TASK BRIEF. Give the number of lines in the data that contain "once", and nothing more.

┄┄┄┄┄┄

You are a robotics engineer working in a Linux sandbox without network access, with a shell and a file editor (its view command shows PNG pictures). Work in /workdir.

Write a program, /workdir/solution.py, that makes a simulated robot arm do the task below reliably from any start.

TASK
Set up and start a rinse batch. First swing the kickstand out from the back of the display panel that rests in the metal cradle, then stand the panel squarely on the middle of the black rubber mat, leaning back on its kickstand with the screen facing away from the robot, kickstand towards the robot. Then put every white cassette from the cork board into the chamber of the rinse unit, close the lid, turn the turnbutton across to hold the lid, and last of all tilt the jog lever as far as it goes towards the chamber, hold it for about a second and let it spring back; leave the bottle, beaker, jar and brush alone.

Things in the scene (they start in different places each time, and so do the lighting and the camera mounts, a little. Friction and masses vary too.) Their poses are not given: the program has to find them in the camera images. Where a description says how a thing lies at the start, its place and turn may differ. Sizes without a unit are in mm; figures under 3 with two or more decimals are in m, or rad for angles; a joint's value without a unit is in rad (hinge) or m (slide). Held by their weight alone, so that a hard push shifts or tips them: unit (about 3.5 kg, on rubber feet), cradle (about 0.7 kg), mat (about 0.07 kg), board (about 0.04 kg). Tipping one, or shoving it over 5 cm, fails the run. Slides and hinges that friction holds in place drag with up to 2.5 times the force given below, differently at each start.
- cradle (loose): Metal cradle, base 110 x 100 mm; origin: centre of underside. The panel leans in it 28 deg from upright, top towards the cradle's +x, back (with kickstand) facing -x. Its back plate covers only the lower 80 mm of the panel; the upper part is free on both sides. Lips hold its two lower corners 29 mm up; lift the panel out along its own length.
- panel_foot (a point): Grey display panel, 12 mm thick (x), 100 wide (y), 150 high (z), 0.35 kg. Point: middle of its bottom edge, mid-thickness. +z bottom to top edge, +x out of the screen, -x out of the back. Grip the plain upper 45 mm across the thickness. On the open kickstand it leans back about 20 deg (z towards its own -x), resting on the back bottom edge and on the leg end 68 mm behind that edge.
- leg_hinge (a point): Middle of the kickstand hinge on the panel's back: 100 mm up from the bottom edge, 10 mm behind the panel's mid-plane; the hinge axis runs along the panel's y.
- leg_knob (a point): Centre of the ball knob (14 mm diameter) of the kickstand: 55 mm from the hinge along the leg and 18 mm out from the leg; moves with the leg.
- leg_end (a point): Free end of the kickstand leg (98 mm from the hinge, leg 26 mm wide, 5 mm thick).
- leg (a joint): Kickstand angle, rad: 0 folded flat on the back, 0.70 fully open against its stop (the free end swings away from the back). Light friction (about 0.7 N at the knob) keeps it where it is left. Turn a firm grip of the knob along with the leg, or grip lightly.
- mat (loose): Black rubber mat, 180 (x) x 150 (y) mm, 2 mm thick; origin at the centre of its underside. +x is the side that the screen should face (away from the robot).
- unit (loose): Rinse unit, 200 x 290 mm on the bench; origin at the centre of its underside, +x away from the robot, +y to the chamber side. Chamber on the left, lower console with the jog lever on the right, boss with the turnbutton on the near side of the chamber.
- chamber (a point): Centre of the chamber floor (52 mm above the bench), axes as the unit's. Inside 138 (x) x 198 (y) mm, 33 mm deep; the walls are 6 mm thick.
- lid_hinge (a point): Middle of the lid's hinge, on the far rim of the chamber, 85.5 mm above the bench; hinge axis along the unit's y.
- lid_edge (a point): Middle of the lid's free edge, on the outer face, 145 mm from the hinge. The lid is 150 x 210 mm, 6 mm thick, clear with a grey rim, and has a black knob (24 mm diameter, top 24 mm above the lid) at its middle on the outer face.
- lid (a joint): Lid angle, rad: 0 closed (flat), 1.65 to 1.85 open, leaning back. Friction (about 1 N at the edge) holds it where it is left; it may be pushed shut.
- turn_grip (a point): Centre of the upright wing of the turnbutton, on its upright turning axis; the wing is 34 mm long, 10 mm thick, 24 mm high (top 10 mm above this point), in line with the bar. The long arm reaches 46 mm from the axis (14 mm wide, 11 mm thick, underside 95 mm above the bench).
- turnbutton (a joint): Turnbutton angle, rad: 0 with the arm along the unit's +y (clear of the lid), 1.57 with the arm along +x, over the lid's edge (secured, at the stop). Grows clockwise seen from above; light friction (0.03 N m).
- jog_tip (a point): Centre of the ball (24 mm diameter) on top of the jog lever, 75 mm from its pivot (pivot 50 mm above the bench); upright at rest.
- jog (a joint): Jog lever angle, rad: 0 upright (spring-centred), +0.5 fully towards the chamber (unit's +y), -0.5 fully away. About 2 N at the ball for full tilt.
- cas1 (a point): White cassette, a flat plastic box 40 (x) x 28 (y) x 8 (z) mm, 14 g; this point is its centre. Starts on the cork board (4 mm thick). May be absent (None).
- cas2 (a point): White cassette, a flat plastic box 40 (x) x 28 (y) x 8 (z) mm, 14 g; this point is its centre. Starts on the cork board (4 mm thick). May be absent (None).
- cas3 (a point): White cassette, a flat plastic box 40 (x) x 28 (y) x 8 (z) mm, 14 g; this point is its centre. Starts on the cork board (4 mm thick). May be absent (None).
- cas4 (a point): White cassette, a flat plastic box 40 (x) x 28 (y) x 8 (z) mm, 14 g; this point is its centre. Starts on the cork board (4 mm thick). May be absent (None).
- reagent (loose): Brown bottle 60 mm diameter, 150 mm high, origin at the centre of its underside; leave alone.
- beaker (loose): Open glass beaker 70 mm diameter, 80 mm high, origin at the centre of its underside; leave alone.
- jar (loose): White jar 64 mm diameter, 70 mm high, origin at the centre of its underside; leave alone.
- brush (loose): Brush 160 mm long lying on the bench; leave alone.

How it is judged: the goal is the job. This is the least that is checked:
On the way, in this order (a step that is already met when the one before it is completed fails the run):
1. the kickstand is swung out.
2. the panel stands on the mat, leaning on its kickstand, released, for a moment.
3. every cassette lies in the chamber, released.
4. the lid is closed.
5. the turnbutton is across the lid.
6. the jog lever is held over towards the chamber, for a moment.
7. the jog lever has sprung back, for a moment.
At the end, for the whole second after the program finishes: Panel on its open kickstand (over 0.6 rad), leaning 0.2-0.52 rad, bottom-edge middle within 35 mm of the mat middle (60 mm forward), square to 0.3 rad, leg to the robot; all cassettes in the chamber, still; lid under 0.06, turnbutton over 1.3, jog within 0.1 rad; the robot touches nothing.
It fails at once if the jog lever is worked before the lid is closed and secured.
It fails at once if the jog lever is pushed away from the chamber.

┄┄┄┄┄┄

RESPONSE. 2